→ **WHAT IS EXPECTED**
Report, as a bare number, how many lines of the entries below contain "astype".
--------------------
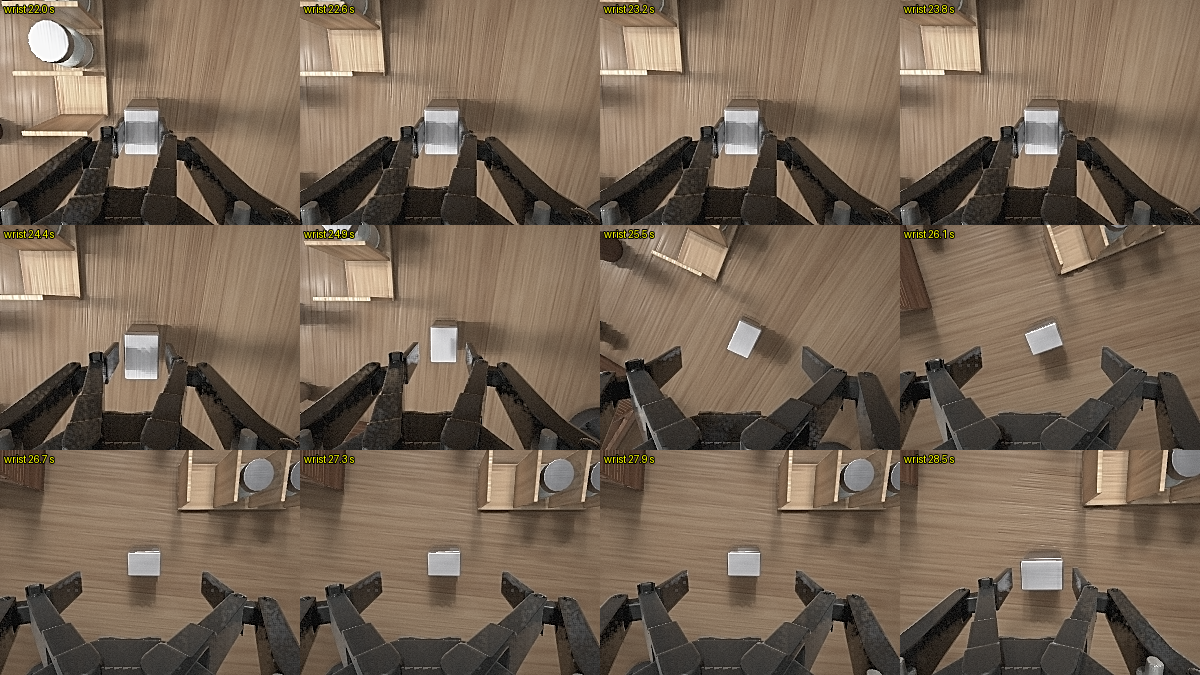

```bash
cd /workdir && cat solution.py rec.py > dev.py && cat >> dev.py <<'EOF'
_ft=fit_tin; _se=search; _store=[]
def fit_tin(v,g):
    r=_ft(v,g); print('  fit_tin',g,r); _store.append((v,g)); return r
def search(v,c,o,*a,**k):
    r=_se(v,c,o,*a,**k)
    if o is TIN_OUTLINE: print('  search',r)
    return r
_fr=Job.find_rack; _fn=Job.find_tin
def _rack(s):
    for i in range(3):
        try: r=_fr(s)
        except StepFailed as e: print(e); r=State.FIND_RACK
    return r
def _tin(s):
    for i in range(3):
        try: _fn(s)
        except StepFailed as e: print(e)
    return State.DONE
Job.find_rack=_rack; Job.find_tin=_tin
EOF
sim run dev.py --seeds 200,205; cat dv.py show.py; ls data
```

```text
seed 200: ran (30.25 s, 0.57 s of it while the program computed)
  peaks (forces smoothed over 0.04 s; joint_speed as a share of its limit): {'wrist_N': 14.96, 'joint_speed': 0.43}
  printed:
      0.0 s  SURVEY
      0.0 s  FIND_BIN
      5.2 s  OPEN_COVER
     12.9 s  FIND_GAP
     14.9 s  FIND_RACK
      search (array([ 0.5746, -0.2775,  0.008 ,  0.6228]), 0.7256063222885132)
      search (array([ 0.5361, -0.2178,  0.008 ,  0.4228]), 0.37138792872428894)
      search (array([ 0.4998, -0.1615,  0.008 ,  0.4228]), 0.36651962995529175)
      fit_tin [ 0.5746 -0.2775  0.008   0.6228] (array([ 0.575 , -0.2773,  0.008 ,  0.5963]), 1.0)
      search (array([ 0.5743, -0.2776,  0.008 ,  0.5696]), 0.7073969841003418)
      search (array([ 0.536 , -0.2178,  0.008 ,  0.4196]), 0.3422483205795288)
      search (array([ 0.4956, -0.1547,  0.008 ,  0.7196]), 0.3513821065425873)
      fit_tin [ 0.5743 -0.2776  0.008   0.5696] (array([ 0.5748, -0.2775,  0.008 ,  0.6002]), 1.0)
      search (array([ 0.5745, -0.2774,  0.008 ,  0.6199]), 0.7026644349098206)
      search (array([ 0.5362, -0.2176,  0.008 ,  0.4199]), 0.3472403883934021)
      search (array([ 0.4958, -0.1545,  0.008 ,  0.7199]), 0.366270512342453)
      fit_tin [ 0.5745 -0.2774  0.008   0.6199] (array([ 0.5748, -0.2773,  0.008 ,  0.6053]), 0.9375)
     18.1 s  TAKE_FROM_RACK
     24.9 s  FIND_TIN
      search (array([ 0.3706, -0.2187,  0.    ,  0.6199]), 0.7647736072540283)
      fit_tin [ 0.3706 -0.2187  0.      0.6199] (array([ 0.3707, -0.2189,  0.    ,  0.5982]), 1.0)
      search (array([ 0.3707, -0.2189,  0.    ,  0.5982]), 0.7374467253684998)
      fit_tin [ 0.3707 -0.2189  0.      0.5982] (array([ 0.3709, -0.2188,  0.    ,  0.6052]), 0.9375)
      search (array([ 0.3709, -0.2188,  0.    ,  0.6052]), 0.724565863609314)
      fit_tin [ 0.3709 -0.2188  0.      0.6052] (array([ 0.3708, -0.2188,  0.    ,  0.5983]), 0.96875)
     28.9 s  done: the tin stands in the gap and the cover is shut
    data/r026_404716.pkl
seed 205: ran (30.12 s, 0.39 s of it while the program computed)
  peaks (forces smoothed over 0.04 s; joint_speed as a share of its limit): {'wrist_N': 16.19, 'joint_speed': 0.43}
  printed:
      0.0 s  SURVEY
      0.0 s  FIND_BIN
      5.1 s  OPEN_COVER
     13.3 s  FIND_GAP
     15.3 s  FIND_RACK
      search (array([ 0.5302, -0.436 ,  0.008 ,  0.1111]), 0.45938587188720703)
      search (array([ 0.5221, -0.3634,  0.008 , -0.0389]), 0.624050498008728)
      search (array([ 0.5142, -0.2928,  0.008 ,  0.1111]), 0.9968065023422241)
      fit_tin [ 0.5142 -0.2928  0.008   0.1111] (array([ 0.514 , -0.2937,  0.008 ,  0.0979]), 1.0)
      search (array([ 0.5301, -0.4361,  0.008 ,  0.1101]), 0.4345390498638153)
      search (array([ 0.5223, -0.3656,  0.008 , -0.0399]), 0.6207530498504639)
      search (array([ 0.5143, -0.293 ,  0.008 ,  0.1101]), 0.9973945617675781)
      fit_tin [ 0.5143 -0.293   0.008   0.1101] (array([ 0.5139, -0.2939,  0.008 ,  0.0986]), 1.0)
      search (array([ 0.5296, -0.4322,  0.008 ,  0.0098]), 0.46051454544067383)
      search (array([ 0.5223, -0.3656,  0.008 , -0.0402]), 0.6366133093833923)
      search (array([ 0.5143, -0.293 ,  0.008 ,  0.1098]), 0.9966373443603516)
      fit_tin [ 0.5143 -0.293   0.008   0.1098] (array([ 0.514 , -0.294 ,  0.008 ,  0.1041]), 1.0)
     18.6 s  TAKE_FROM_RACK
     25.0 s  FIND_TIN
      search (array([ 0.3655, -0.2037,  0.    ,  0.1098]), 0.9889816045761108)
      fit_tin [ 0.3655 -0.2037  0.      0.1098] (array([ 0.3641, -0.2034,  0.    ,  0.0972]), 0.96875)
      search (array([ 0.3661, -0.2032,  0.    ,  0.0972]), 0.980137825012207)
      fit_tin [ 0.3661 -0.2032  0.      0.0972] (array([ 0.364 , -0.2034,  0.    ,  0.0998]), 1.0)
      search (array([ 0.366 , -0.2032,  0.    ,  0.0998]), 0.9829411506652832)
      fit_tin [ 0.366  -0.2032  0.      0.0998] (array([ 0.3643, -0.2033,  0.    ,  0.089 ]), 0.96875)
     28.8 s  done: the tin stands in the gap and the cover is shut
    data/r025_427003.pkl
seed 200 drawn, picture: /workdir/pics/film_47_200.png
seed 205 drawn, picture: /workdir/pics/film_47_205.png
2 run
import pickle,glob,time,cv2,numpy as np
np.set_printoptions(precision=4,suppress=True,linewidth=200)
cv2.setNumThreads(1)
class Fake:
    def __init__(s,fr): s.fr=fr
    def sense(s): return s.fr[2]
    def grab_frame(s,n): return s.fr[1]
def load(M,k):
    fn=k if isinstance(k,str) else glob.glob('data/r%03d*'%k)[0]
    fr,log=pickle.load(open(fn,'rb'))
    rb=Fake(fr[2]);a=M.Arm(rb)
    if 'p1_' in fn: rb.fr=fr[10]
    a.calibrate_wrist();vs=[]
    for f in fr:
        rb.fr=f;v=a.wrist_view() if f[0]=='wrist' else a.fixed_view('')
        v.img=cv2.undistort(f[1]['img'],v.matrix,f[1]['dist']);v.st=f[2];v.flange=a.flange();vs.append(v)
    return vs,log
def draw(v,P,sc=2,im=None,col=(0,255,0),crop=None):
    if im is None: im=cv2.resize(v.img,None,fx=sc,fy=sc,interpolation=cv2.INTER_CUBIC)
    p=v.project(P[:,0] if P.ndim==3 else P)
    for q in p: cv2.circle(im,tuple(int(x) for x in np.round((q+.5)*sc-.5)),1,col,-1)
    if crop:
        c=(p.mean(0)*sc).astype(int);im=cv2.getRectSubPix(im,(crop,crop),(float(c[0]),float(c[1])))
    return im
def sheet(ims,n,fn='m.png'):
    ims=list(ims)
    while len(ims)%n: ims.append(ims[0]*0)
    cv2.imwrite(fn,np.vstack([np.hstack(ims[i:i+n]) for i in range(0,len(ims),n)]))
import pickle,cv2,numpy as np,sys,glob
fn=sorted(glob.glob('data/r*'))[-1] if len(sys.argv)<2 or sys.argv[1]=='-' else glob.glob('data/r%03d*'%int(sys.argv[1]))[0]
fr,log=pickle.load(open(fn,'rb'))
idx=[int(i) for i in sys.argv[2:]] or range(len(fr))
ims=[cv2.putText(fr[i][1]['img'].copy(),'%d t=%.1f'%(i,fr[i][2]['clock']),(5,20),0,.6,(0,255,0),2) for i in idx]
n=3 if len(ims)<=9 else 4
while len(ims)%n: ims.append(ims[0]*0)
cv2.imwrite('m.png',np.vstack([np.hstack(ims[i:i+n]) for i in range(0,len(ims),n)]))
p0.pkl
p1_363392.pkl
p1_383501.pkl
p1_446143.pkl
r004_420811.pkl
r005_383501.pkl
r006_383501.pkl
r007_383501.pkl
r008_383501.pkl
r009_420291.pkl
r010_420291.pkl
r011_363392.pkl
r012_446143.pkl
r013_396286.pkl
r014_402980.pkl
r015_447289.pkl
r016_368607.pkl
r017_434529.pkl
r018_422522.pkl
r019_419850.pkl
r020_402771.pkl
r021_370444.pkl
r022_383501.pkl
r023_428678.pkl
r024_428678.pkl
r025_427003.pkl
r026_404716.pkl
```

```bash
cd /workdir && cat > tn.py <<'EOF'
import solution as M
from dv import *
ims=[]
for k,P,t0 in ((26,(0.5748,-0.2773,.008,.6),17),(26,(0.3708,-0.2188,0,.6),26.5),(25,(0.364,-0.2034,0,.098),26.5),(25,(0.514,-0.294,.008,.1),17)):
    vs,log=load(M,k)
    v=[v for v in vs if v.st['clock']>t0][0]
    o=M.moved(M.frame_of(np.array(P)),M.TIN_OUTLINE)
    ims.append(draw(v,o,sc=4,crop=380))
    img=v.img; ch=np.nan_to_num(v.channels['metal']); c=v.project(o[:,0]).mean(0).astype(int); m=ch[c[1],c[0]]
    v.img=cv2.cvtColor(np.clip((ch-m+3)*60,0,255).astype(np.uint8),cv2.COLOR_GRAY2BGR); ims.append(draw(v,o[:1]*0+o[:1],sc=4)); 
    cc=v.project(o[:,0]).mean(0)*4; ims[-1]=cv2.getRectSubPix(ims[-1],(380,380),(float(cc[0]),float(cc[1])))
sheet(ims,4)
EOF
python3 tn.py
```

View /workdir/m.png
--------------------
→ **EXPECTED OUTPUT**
3